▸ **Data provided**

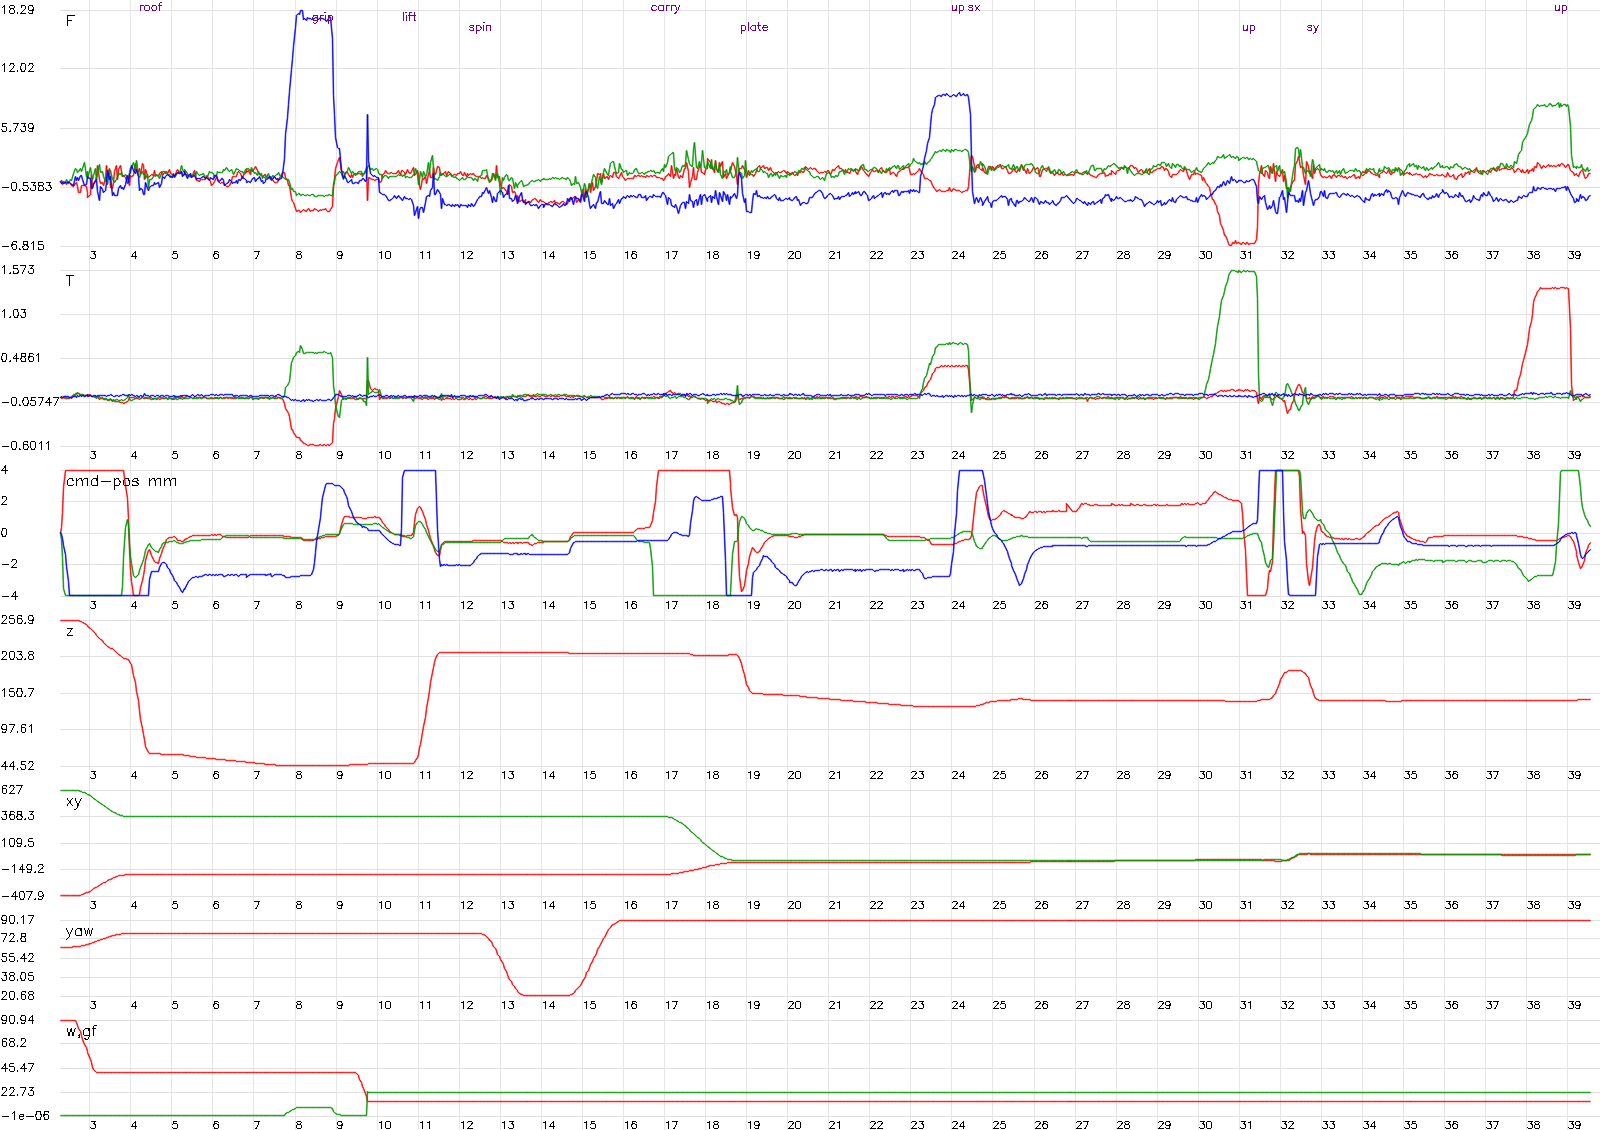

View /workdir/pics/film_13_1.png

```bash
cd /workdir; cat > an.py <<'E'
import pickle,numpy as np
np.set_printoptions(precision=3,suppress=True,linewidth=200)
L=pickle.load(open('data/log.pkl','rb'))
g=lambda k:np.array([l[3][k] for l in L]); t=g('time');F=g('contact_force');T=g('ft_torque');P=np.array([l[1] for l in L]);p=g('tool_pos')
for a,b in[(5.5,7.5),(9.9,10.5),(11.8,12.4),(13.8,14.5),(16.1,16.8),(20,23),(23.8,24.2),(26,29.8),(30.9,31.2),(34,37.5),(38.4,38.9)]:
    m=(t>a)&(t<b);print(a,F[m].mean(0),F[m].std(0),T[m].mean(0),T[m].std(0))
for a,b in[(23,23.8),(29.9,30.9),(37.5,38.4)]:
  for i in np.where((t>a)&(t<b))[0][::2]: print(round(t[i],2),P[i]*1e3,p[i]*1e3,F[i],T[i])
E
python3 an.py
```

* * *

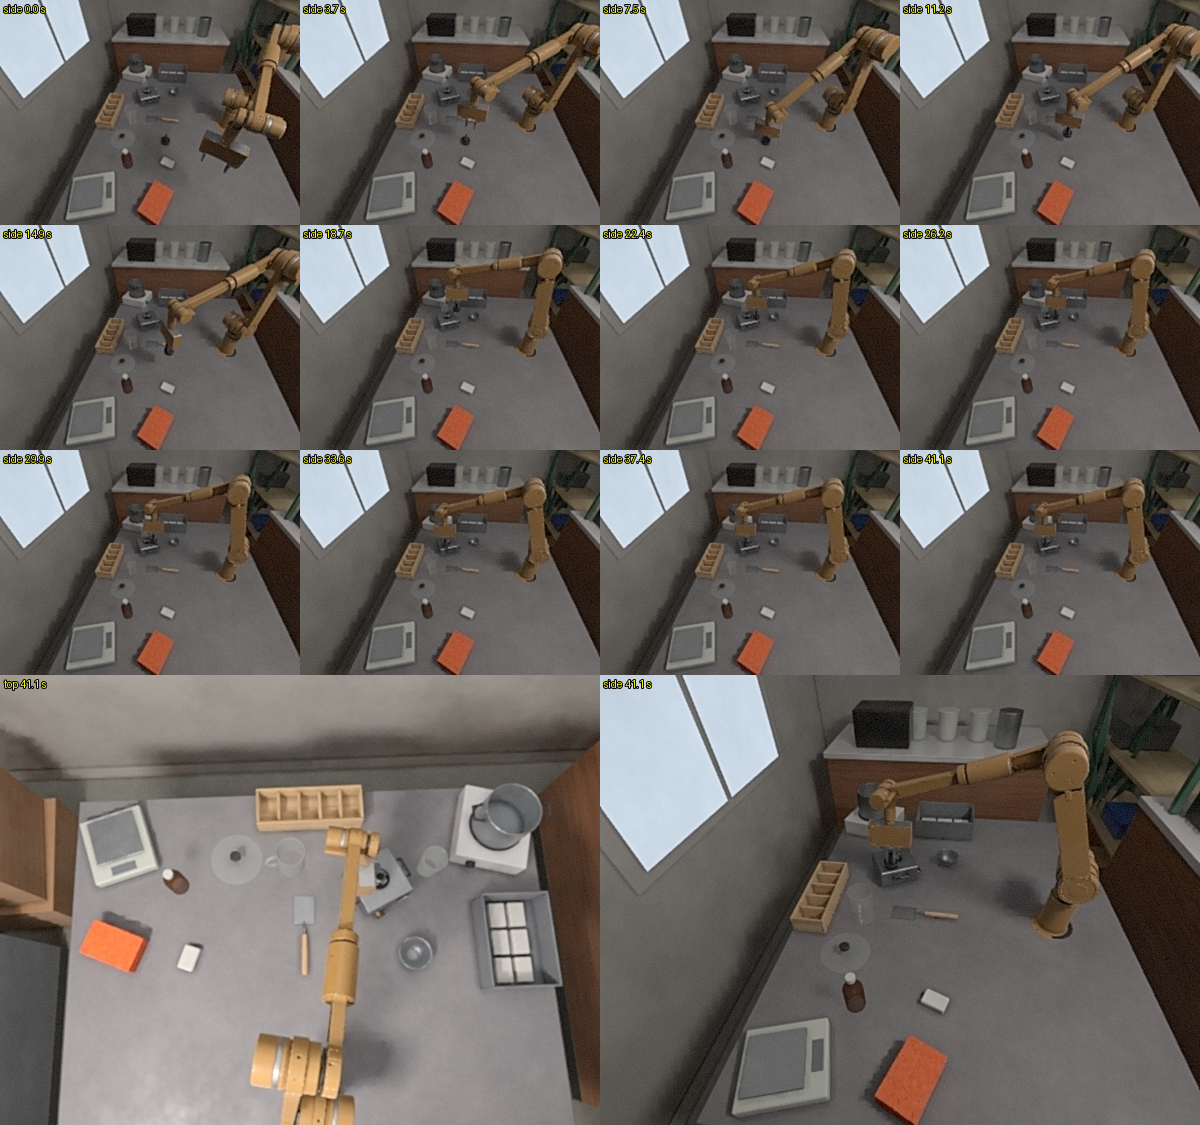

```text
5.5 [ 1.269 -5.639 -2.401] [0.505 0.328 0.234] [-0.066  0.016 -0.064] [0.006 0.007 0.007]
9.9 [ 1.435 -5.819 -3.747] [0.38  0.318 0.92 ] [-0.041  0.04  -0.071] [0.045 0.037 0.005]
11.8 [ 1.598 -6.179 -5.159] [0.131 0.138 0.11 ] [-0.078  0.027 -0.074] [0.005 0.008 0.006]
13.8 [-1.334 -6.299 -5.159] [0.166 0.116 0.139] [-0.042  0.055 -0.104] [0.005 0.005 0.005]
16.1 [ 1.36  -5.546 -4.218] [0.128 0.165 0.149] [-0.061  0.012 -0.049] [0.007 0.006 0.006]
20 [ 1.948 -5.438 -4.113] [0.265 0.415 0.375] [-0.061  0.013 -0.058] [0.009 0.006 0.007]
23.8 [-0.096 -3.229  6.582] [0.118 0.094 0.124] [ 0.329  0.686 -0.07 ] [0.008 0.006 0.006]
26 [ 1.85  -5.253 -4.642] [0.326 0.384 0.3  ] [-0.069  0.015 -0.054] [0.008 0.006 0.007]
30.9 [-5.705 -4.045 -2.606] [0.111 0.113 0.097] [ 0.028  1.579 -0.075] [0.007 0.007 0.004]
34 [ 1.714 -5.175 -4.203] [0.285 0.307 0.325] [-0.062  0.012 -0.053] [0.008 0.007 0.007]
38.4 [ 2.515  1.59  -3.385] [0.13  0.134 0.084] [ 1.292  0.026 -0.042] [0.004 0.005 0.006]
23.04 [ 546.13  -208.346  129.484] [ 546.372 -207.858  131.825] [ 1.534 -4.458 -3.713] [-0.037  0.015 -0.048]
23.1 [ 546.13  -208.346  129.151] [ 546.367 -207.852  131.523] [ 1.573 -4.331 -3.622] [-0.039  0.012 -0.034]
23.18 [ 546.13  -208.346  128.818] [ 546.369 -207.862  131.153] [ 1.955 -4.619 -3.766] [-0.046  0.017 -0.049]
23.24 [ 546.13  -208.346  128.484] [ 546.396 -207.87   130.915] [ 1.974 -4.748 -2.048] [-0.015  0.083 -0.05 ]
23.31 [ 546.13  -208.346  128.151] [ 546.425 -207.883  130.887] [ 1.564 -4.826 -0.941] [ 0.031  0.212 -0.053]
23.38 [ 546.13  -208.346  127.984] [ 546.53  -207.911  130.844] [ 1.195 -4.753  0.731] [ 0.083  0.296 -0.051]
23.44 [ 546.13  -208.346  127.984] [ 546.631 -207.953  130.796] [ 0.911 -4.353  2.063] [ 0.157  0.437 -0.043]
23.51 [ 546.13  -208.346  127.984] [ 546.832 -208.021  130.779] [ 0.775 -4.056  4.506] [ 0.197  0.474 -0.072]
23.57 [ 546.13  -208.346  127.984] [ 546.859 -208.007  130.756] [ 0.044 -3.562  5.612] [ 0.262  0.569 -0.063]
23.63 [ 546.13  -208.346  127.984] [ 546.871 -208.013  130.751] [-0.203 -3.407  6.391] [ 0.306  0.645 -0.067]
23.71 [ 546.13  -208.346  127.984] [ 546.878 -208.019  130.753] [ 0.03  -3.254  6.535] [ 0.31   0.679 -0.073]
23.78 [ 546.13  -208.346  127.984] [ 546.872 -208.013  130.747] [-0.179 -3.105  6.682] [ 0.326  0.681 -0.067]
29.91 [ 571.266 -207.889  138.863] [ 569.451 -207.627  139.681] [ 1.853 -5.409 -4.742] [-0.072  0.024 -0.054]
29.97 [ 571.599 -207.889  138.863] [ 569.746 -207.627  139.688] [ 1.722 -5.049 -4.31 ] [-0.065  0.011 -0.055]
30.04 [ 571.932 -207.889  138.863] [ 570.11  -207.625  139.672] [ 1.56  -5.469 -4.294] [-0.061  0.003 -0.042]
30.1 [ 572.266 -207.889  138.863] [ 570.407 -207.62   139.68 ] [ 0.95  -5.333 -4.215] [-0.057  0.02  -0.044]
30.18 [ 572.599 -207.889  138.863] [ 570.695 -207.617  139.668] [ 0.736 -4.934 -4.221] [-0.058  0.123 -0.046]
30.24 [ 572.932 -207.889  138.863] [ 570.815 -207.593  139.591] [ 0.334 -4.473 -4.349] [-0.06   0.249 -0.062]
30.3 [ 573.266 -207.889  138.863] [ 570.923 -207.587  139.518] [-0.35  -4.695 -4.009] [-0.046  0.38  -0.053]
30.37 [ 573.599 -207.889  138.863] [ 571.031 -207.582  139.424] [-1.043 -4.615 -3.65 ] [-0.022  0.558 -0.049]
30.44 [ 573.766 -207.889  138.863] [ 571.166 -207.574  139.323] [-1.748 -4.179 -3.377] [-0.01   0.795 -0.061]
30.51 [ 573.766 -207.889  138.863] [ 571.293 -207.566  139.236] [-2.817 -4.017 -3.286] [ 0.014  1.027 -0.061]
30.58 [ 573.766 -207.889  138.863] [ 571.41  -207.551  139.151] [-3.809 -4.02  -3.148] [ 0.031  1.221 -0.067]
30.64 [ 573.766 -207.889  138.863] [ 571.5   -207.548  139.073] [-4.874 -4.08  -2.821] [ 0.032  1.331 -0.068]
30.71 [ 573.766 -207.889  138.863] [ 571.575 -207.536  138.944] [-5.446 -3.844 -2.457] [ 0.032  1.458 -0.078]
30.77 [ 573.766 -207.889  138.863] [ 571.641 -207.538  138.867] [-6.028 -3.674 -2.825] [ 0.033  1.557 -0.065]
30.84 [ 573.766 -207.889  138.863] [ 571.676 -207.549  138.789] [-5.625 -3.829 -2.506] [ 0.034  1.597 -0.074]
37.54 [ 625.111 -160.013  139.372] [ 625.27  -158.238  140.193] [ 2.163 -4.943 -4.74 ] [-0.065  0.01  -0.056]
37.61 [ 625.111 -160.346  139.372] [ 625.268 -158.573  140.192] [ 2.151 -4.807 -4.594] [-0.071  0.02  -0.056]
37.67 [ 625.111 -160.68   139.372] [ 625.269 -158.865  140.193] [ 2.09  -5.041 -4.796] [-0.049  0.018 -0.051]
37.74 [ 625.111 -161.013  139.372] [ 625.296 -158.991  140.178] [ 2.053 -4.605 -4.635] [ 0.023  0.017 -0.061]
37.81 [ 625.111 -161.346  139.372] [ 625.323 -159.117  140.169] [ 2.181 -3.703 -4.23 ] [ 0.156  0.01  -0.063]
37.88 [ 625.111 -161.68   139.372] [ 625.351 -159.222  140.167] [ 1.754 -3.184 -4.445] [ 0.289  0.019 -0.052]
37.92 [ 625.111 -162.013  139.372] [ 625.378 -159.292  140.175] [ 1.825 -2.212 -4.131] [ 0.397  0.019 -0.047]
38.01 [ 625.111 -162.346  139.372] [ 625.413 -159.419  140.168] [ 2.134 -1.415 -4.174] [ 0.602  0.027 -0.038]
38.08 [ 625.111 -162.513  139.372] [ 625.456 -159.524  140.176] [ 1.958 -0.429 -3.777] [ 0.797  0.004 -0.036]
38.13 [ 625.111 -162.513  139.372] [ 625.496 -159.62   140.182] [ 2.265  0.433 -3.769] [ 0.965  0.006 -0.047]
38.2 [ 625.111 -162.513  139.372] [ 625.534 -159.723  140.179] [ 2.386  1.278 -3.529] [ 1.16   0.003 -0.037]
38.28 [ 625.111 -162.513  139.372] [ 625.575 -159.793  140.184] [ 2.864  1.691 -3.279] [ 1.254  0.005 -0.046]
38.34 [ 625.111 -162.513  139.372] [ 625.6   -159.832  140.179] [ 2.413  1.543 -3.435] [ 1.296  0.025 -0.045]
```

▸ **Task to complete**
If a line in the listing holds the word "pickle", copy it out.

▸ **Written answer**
import pickle,numpy as np
L=pickle.load(open('data/log.pkl','rb'))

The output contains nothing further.